In purely championship terms, aside from #1 (which has unsurprisingly the most title wins, with 12) by far the most successful number is #5. Besides winning an impressive 9 titles, the number has been a title-winner for more individual drivers than any other: a total of eight have won the championship with it, compared to just six for #1. Interestingly, no driver has yet publicly said that #5 is their first choice, but expect there to be something of a scramble over it before the season begins (it also wouldn’t surprise me if it’s Vettel’s choice). Beyond this, numbers #2, #6 and #11 have each won three titles, while #3, #8, #12, #22 and #27 have all won two each.

It’s also worth, however, taking into account the possible BAD luck of a particular number. Autosport have broken this down in more detail, but essentially, if you don’t want a mechanical failure, you might want to steer clear of #22 (despite its two title wins) or #15.

Of course, given that numbers were previously handed out based on championship performance, there are clear reasons why certain numbers are more successful or prone to failure – but when did reason ever enter into superstition…?

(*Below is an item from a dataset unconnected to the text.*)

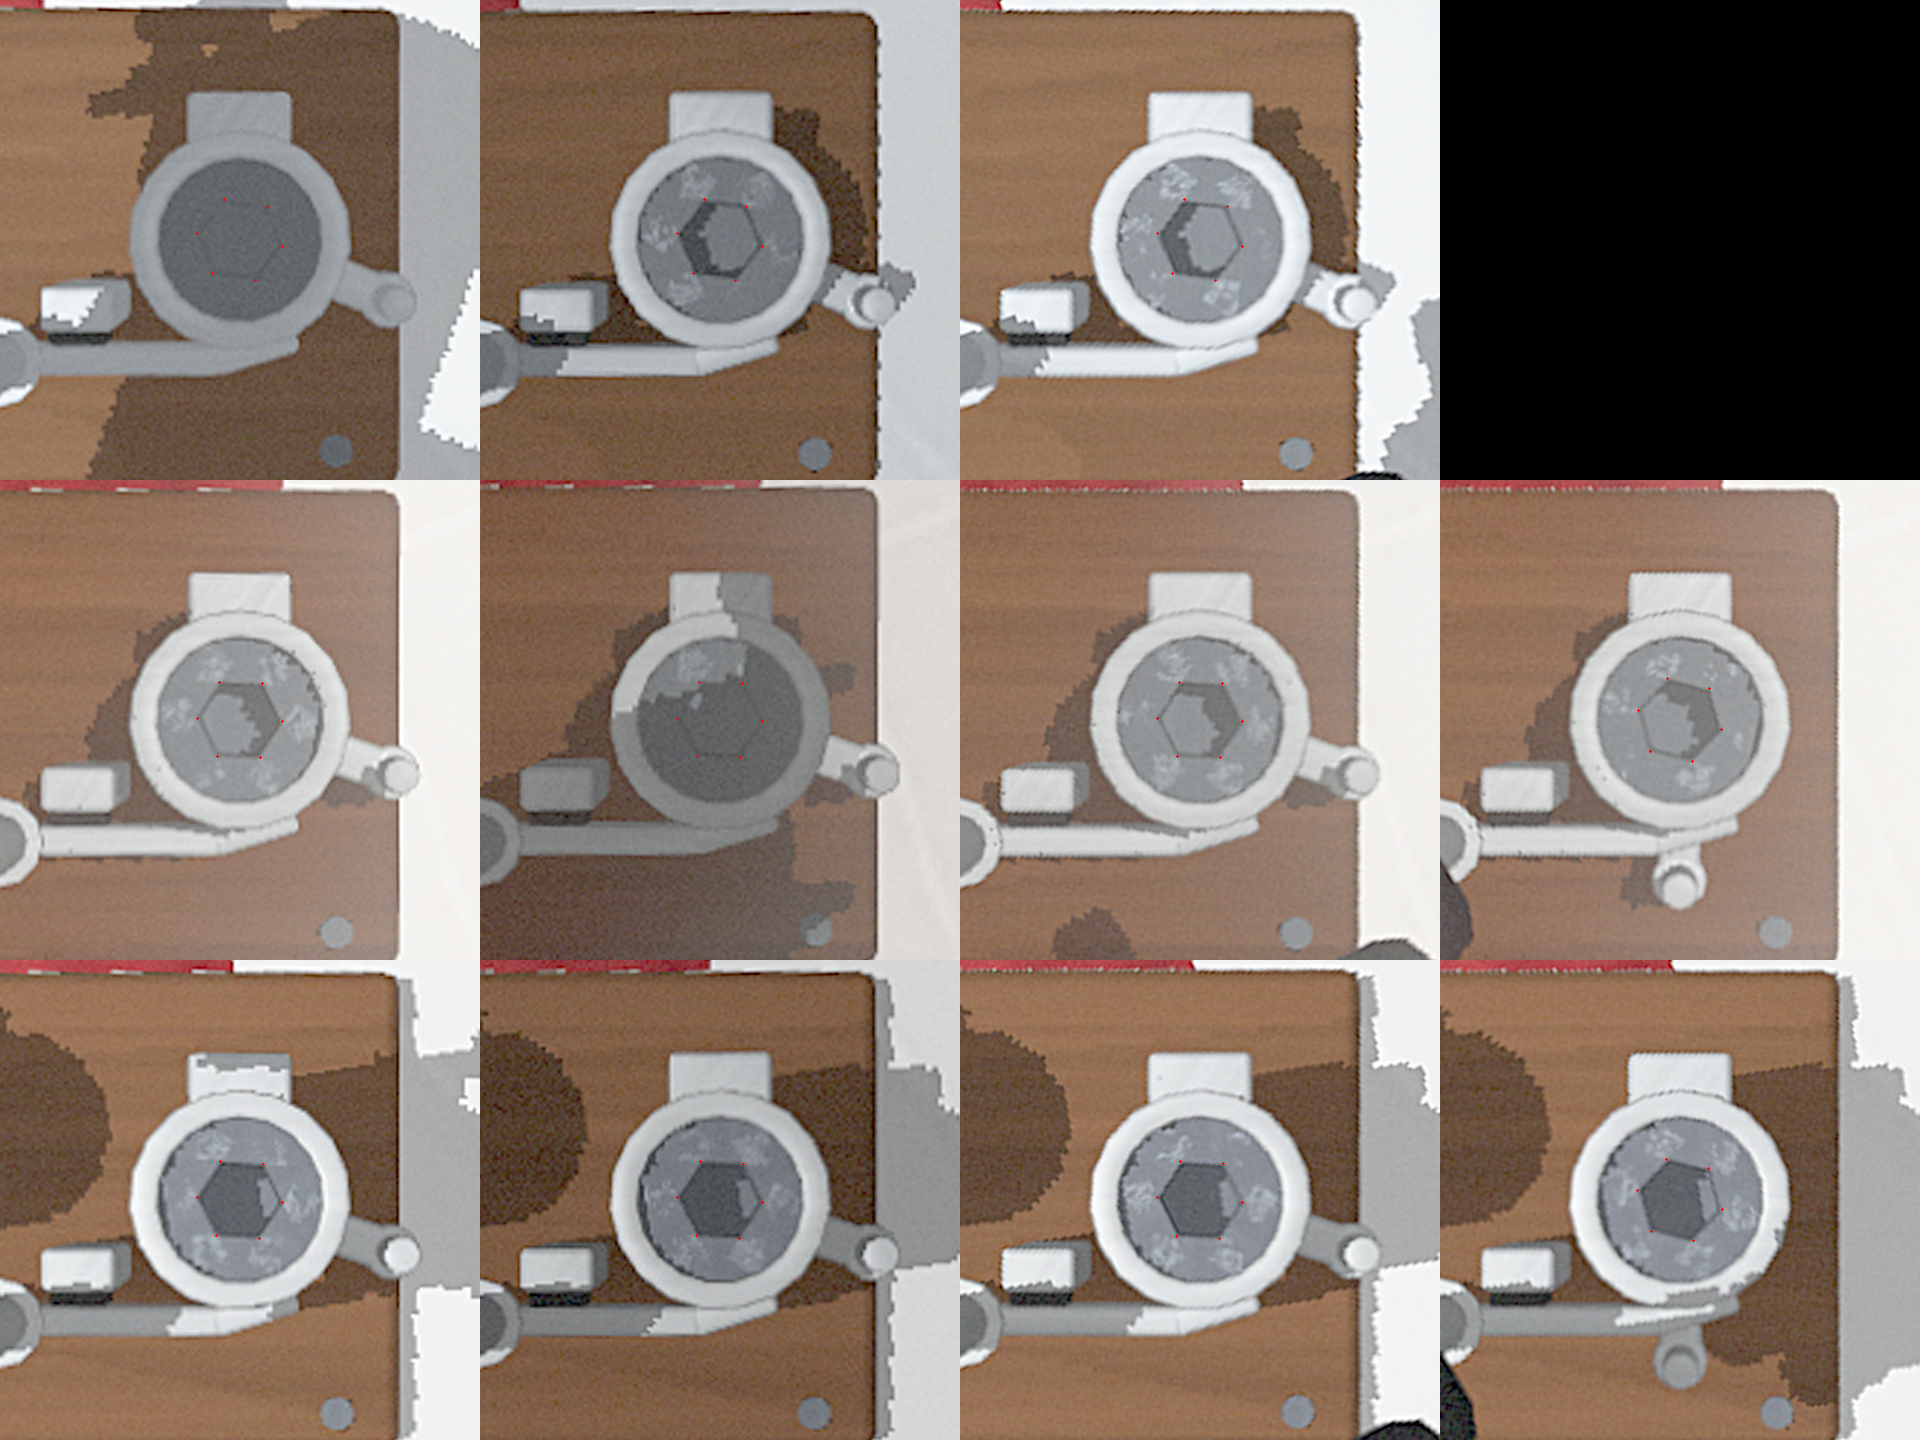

    January 9, 2014 at 3:47 pm

    Nice summary, good to see the site warming up again ready for the car launch season.
    Needless to say, I’ve been hooked in by this whole driver numbers process. They were supposed to be announced today but no sign yet. At least now I can spend some time looking up who won the championships will those numbers you mentioned!

      Seb Patrick

      January 9, 2014 at 3:50 pm

      Heh – I compiled the list a short while ago for a project I was planning to do but haven’t got around to. It’s a quite interesting list up until the point where Schumacher and Vettel ruin it for everyone with all their back-to-backs…

      (for example, without looking – who’s the only driver ever to win the title with #2?)

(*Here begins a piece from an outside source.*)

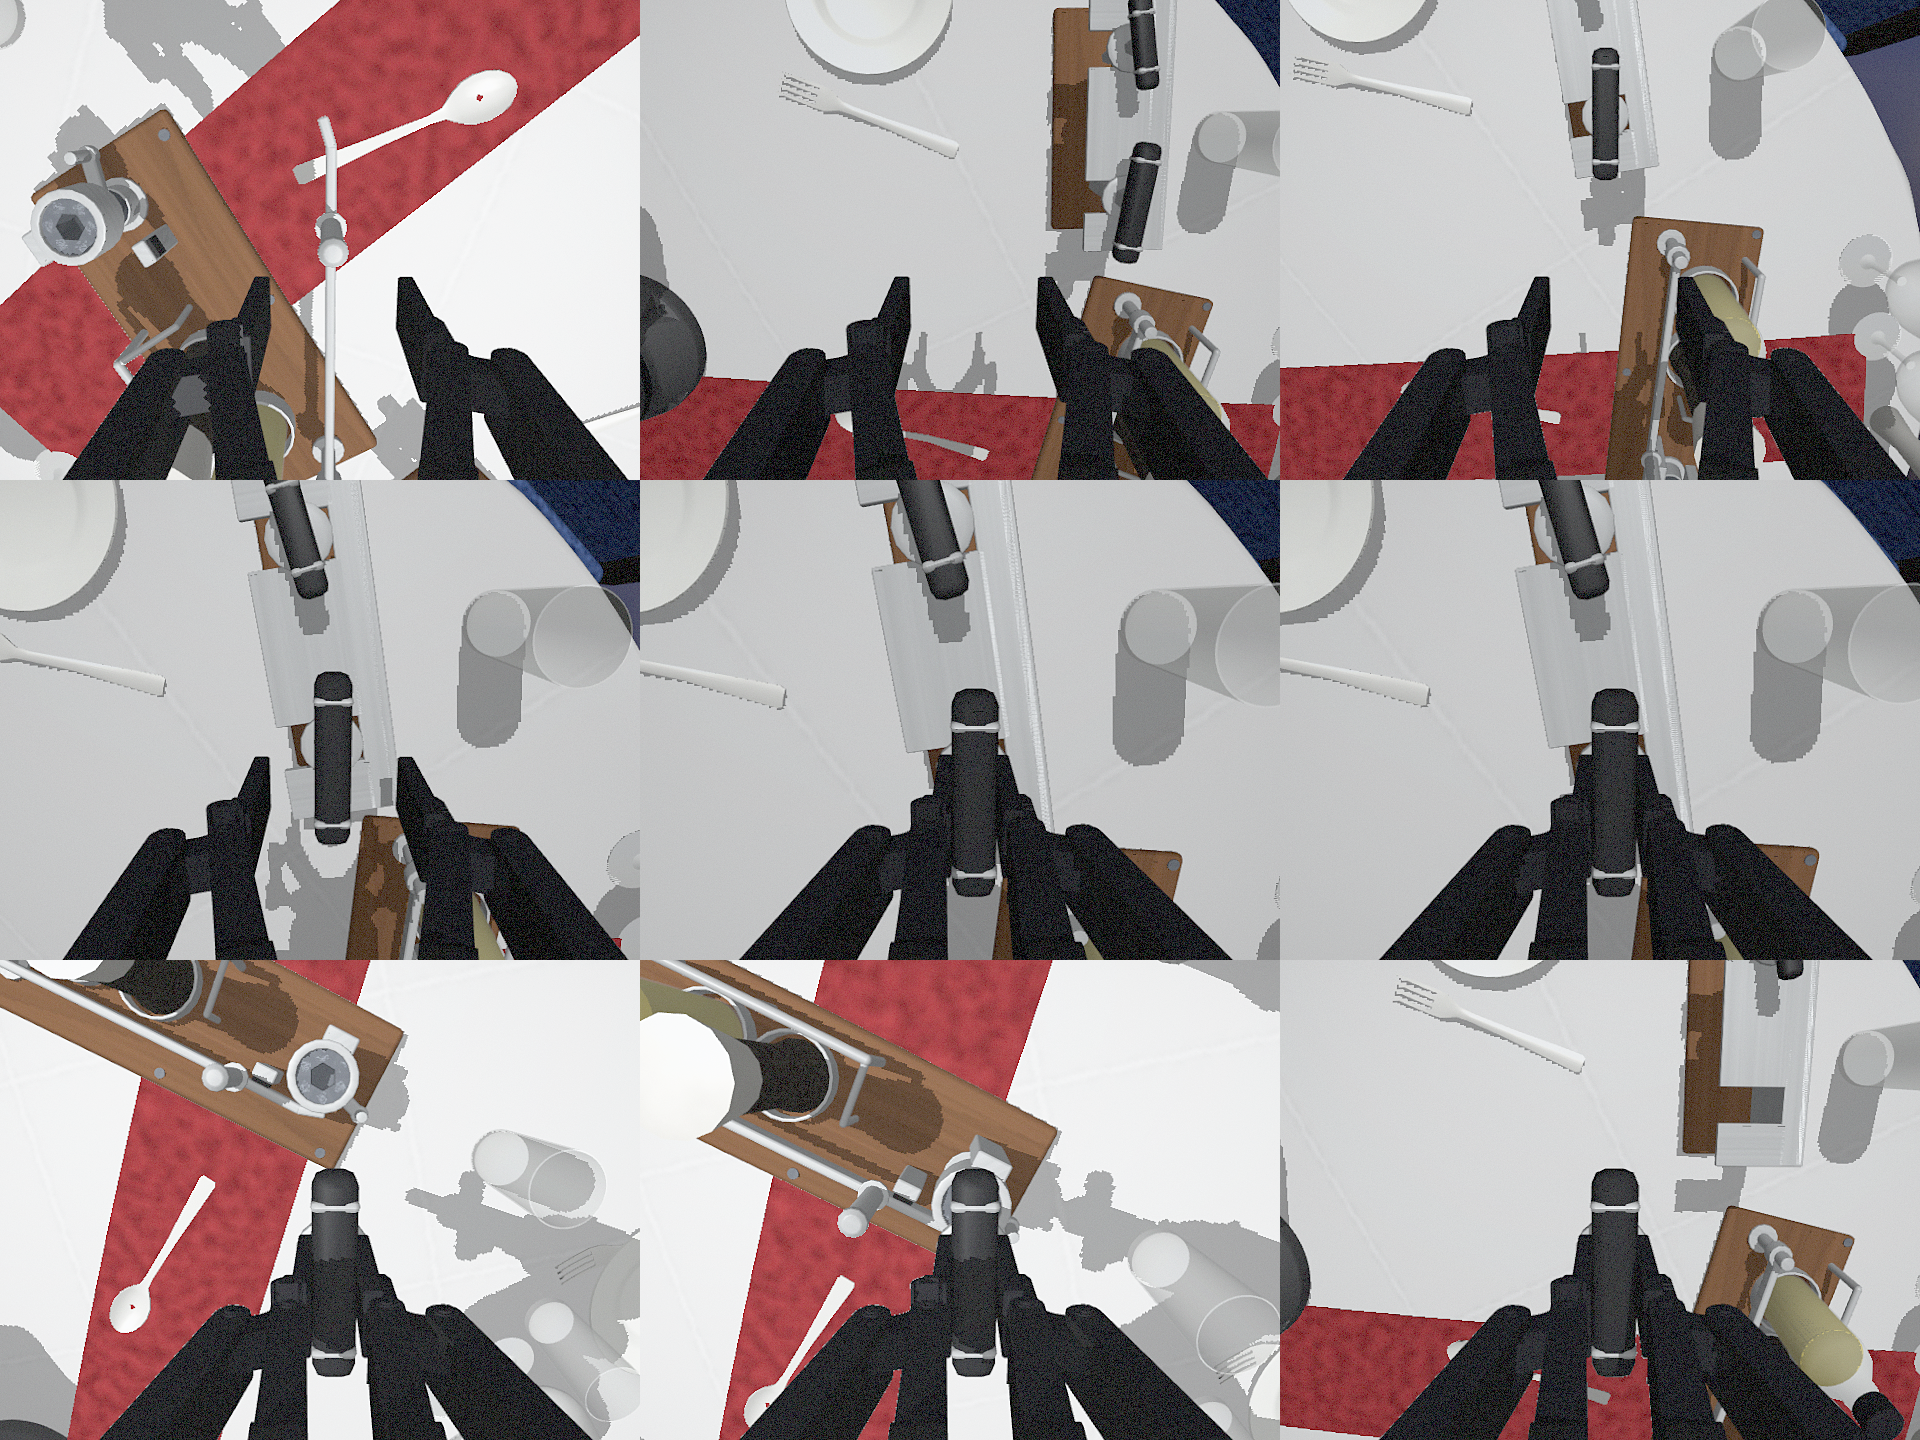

        January 10, 2014 at 9:17 am

        I already looked so can’t have a go! Won’t spoil it for anyone else. I was quite annoyed at myself that I couldn’t work out the other driver to win with 27 without looking.
        What really surprised me was that no numbers have only won the championship once. I suppose it makes sense when you think about it with all the number swapping and how the top three teams usually win.
        This means 4 is the lowest number that’s never won a title, though it’s been on the cars of a few championship contenders (Irvine 99, R Schumacher 03, Kubica 08, Hamilton 12).

        James Bain

        January 11, 2014 at 10:02 am

        I know!!!!! Alain Prost in ’93. Mansell was in Indycar so Williams used 0 for Hill and 2 for Prost.

        P.S. Cant wait for the first car launch your site has become part of my ritual for every livery season in the last few years.


    January 12, 2014 at 2:41 pm

    Prost won the title in 93 with the number 2 car, with team mate Hill using zero due to Mansell leaving to race in the U.S.